An intergovernmental agreement between the United States and the non-U.S. entity’s jurisdiction may modify these requirements.
This legislation applies to certain financial instruments that are treated as paying U.S.-source interest, dividends or dividend
equivalents or other U.S.-source “fixed or determinable annual or periodical” income (“FDAP income”).
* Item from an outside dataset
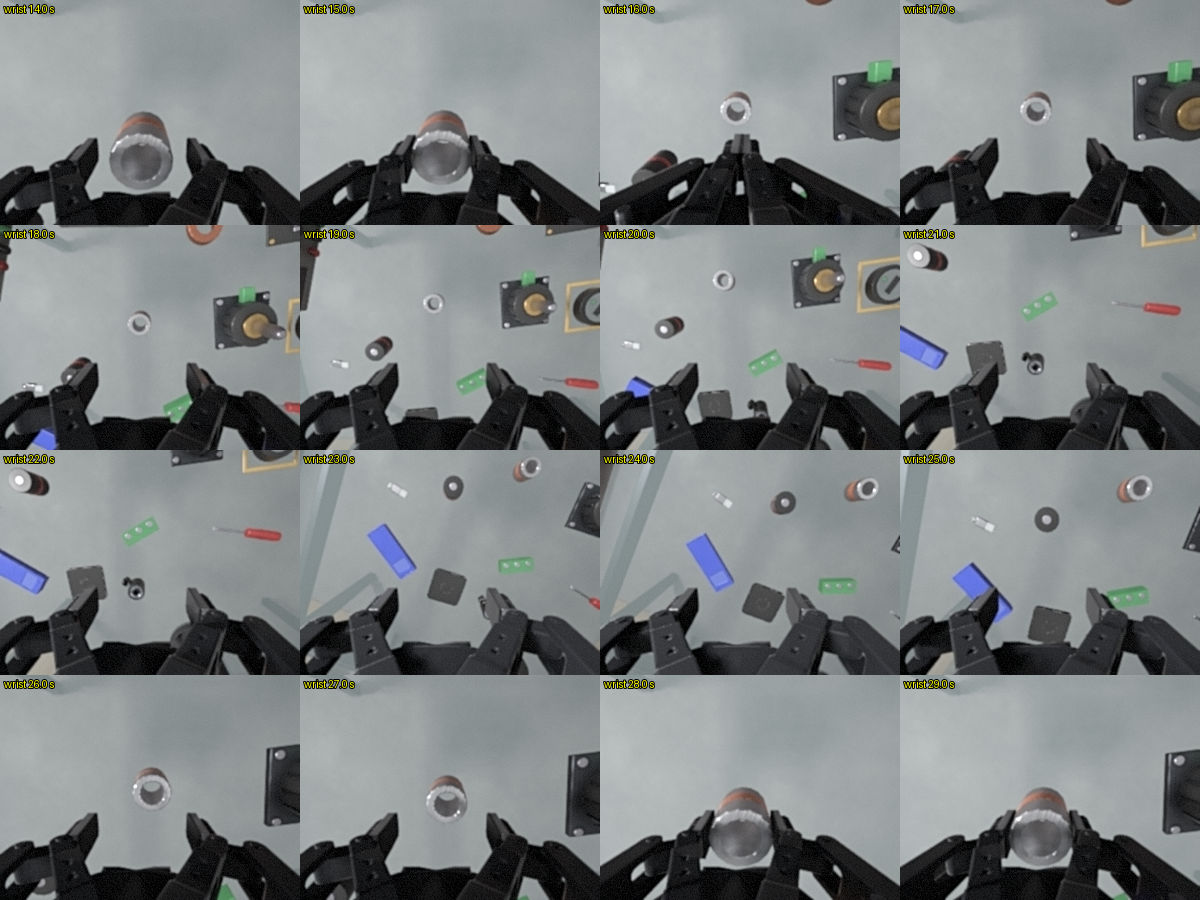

If required under FATCA, withholding applies to payments of FDAP income. While existing Treasury regulations would also require
withholding on payments of gross proceeds of the disposition (including upon retirement) of certain financial instruments treated
as paying U.S.-source interest or dividends, the U.S. Treasury Department has indicated in subsequent proposed regulations its
intent to eliminate this requirement. The U.S. Treasury Department has indicated that taxpayers may rely on these proposed
regulations pending their finalization. If the securities were treated as debt instruments or as subject to Section 871(m), the
withholding regime under FATCA would apply to the securities. If withholding applies to the securities, we will not be required
to pay any additional amounts with respect to amounts withheld. If you are a non-U.S. holder, or a U.S. holder holding securities
through a non-U.S. intermediary, you should consult your tax adviser regarding the potential application of FATCA to the securities.
The preceding discussion constitutes the full opinion of
Davis Polk & Wardwell LLP regarding the material U.S. federal tax consequences of owning and disposing of the securities.
You should consult your tax adviser regarding all aspects
of the U.S. federal income and estate tax consequences of an investment in the securities and any tax consequences arising under
the laws of any state, local or non-U.S. taxing jurisdiction.